Sections of colon had similar crypt epithelial proliferation (Figure 2). Additionally, corresponding to the pseudomembrane observed grossly, the superficial third of the mucosa was diffusely necrotic and had been replaced by eosinophilic cellular debris. Within the junction area between necrotic and viable mucosa, there were numerous monomorphic (1 × 4 μm) bacillary bacteria. Multiple vessels with fibrin thrombi were detected in the subjacent lamina propria. The deeper portion of the lamina propria had mild lymphoplasmacytic infiltration. Mild neutrophilic infiltration and vasculitis were present in the submucosa.
Additional Test Results
In gram-stained sections of colon tissue, numerous gram-negative bacilli (approx 1 × 4 μm) were mainly located deep in the necrotic debris, at the border with the viable tissue (Figure 2). Additionally, multiple gram-positive bacilli were observed in the necrotic debris along the luminal surface of the villi. In Warthin-Starry–stained sections of colon tissue, there were numerous argyrophilic bacilli in the apical cytoplasm of the crypt epithelium.

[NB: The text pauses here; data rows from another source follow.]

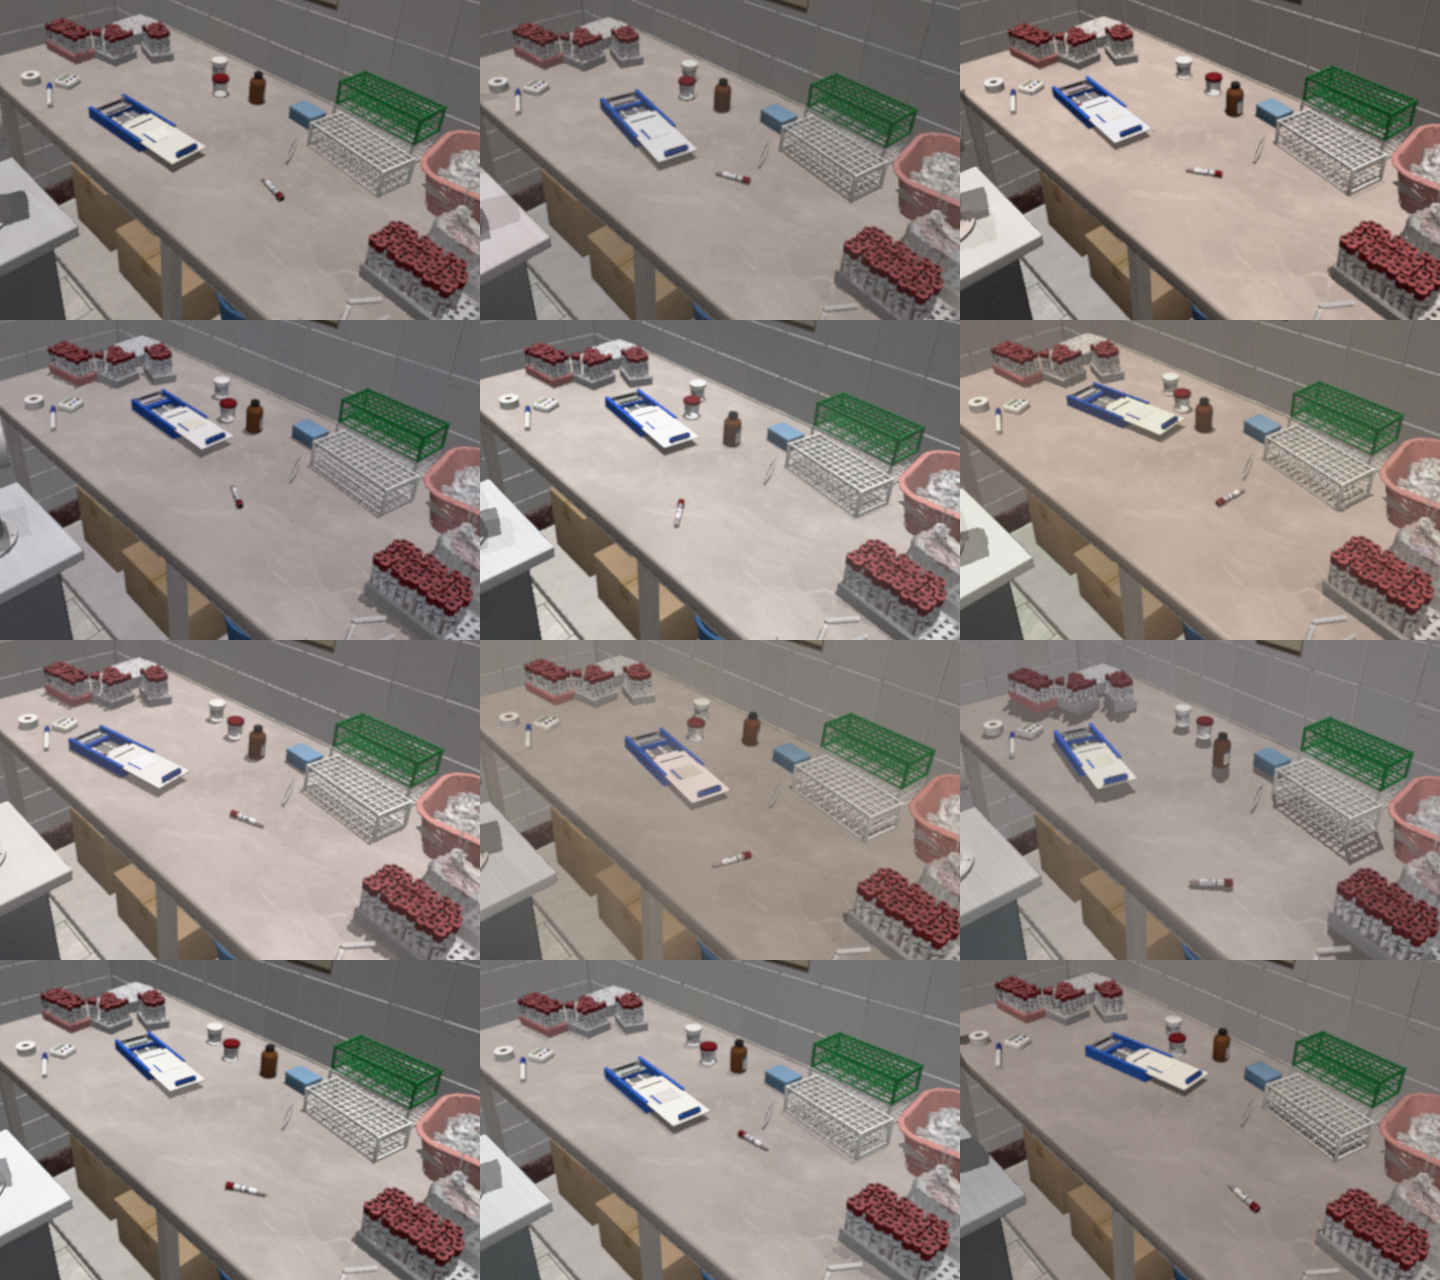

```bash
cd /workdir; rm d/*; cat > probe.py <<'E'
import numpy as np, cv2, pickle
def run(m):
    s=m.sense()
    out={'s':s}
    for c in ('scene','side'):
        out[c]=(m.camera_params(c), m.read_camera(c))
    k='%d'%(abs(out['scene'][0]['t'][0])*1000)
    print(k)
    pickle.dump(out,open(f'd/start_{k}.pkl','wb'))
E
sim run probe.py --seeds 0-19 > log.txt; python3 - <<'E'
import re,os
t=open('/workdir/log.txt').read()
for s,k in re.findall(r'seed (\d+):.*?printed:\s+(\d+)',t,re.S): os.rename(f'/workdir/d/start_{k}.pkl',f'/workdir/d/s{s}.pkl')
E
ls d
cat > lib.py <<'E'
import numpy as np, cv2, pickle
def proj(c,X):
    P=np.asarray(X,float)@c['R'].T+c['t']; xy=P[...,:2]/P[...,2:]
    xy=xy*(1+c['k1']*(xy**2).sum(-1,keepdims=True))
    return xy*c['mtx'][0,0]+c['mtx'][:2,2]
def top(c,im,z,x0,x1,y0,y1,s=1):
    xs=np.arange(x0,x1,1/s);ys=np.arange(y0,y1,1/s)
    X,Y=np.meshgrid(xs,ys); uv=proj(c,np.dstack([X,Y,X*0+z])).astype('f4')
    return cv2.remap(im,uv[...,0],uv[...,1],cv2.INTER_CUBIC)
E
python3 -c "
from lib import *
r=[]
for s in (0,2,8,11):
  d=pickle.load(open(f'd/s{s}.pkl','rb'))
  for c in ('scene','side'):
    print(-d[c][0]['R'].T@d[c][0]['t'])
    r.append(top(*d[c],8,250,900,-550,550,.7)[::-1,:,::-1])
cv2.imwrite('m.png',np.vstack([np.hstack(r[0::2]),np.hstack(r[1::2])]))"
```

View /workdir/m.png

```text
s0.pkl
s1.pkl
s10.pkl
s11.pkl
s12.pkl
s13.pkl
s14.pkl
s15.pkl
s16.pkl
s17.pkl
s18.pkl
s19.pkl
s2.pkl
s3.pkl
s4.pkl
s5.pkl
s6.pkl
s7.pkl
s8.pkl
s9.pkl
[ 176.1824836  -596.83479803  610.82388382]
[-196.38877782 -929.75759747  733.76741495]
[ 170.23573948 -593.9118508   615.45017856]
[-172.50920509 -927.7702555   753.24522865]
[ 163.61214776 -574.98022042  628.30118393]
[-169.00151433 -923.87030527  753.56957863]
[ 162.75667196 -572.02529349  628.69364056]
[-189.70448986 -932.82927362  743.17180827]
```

These bacilli were immunoreactive with a rabbit polyclonal antibody specifically against Lawsonia intracellularis. Bacterial culture of samples of the colon yielded Salmonella enterica, but not Brachyspira spp. Additionally, PCR testing for PCV-2 was performed on pooled specimens of spleen, lymph node, and lungs; the results were positive.
Morphologic Diagnosis and Case Summary
Morphologic diagnosis: severe, diffuse, proliferative, and necrotizing enterocolitis.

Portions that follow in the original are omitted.